And I think the thing in the landscape that's really changed is that there's much more open-mindedness in thinking about strategy. I think when solvency was so far away, it just felt like a dream, kind of an irrelevance and an annoyance, sometimes, to have to disclose such a poor funding level on that kind of basis. But now it's within touching distance, or schemes have got the capital to be able to transact, there's actually much more open-mindedness in terms of, well, is it the right thing to do straightaway, or is there a different vision for the scheme that delivers more value for the stakeholders?
BINA MISTRY: There is a shift in mindset for sponsors, as well. They have been hurt in the past. But having piled millions, tens of millions of deficit contributions into pension schemes-- we talk about the 75%. I think that represents 160 billion of surpluses on a low dependency basis.
Looking at the PPF Purple Book, about 200 billion has been paid in DRCs over the last 20 years since the new funding regime back in 2005, and about 50 billion of that in the last four years. So it's right that sponsors also pause and think, what is the right endgame strategy for us? What should we be doing in our pension schemes?
And is there an opportunity to get some of this money back? You know, today's discussion here. And I think the changing regulations, as well as a real change in what we're hearing and seeing from the pensions regulator, both in striving for innovation, supporting growth, supporting running of schemes, keeping schemes open, it's all part and parcel of that shift in landscape.
LUNA FADAYEL: Yeah. And actually, on that particular point, so before the famous Mansion House speech, we'd published a white paper outlining six proposed changes to help seize the surplus opportunity. Could you remind our listeners what actual changes have been proposed in the last year or so, and the expected timescales for that?
BINA MISTRY: Yeah, so three main changes which are currently in the draft pensions bill. The first is a statutory resolution for trustees to override any existing restrictions in scheme rules to allow surplus to be paid on an ongoing basis. And that should be quite wide-ranging, as we understand, to cover all current restrictions in the rules.
Secondly, the threshold for which surpluses can be distributed is being lowered from the current buyout level to the low dependency level. That is just a minimum, but it does open up the size of the surplus that you're being considered here. And then thirdly, there is an additional requirement currently for surpluses to be released to be in the interests of members. That wording is being deleted. And so it just falls back to normal fiduciary duties of trustees, which, by its very definition, means you consider relevant factors. There's relevant factors to include the employer's interests, as well. So it makes the whole discussion a lot more-- enables surplus release more possible.
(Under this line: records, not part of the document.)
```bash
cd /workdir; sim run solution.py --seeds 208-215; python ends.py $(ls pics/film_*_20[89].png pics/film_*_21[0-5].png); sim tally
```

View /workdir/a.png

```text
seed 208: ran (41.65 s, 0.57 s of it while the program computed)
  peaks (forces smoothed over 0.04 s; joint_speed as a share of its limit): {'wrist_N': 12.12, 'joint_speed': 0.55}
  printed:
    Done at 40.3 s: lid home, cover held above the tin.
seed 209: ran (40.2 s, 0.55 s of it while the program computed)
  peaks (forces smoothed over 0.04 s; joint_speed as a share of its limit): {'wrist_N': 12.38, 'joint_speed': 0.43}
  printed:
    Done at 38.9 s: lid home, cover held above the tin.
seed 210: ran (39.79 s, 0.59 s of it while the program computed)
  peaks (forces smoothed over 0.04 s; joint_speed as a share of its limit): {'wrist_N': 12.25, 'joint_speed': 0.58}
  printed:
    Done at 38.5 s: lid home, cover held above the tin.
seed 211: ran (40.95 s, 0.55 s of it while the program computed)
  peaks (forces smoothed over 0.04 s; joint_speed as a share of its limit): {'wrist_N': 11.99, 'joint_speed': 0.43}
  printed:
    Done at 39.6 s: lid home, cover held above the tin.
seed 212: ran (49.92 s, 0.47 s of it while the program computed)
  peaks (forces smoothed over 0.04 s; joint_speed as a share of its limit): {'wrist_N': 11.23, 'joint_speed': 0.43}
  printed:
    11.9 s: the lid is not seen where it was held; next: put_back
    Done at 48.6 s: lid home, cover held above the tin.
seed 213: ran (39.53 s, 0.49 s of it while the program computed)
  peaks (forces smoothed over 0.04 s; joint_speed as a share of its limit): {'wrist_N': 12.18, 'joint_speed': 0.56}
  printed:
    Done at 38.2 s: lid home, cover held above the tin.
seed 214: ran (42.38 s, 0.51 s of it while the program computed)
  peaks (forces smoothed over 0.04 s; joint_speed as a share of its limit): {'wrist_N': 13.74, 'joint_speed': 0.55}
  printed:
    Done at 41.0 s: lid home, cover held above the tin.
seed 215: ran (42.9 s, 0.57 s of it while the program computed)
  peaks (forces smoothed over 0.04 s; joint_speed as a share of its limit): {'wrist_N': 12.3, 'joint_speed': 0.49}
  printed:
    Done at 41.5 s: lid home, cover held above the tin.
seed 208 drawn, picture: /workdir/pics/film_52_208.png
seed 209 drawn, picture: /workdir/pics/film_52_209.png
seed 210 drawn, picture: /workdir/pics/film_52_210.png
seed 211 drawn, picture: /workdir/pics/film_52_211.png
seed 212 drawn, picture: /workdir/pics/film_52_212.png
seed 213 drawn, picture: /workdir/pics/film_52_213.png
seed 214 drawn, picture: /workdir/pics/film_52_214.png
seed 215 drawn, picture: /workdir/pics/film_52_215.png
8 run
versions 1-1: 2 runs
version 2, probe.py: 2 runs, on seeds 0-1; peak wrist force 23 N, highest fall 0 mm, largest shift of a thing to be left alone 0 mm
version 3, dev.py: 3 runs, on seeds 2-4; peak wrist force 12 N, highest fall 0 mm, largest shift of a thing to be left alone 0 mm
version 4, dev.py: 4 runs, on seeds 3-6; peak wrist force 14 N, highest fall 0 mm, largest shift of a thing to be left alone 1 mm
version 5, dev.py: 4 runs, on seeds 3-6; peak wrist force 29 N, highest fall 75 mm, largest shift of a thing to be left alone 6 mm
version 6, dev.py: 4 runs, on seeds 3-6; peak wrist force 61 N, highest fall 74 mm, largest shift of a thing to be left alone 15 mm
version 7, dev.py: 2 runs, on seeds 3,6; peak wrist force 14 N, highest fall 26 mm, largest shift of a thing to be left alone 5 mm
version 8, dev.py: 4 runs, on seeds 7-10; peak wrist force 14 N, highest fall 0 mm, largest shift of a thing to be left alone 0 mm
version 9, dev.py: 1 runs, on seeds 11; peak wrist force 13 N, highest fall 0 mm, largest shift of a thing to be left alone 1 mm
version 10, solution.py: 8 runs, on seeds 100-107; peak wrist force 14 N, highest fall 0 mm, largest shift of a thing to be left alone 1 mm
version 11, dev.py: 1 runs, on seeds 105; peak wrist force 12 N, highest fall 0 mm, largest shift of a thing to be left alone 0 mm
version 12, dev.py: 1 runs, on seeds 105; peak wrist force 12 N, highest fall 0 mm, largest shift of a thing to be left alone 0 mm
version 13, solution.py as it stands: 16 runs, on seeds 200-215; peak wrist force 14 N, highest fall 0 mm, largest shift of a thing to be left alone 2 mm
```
LUNA FADAYEL: And there was a further announcement in the budget, wasn't there, about refunding, or being able to pay lump sums to members. What do you think about that?
BINA MISTRY: Yeah, so that is happening from April 2027-- or I should say, the other changes we expect to happen in late 2027. So that is now enabling-- expected to enable-- surpluses to be paid directly to members as lump sum, which I think is really important to make this policy work, as well. Employers are very reluctant to want to add new liabilities to their pension scheme at a cost that isn't defined. Providing lump sums allows you to crystallize a benefit improvement at a fixed cost, without the uncertainty of what would happen if instead you were given pension increases. That isn't the case.
ADAM BOYES: Yeah, and I think from a trustee's perspective, thinking about the members as recipients of these lump sums, let's say a member has got a 5,000 pound pension and he can afford to uplift it by 1% as a pension increase. What's that, four pound a month? It doesn't feel like a huge benefit when maybe the overall communication is the employers had millions of pounds out of the scheme, and we've increased your pension by four pound a month.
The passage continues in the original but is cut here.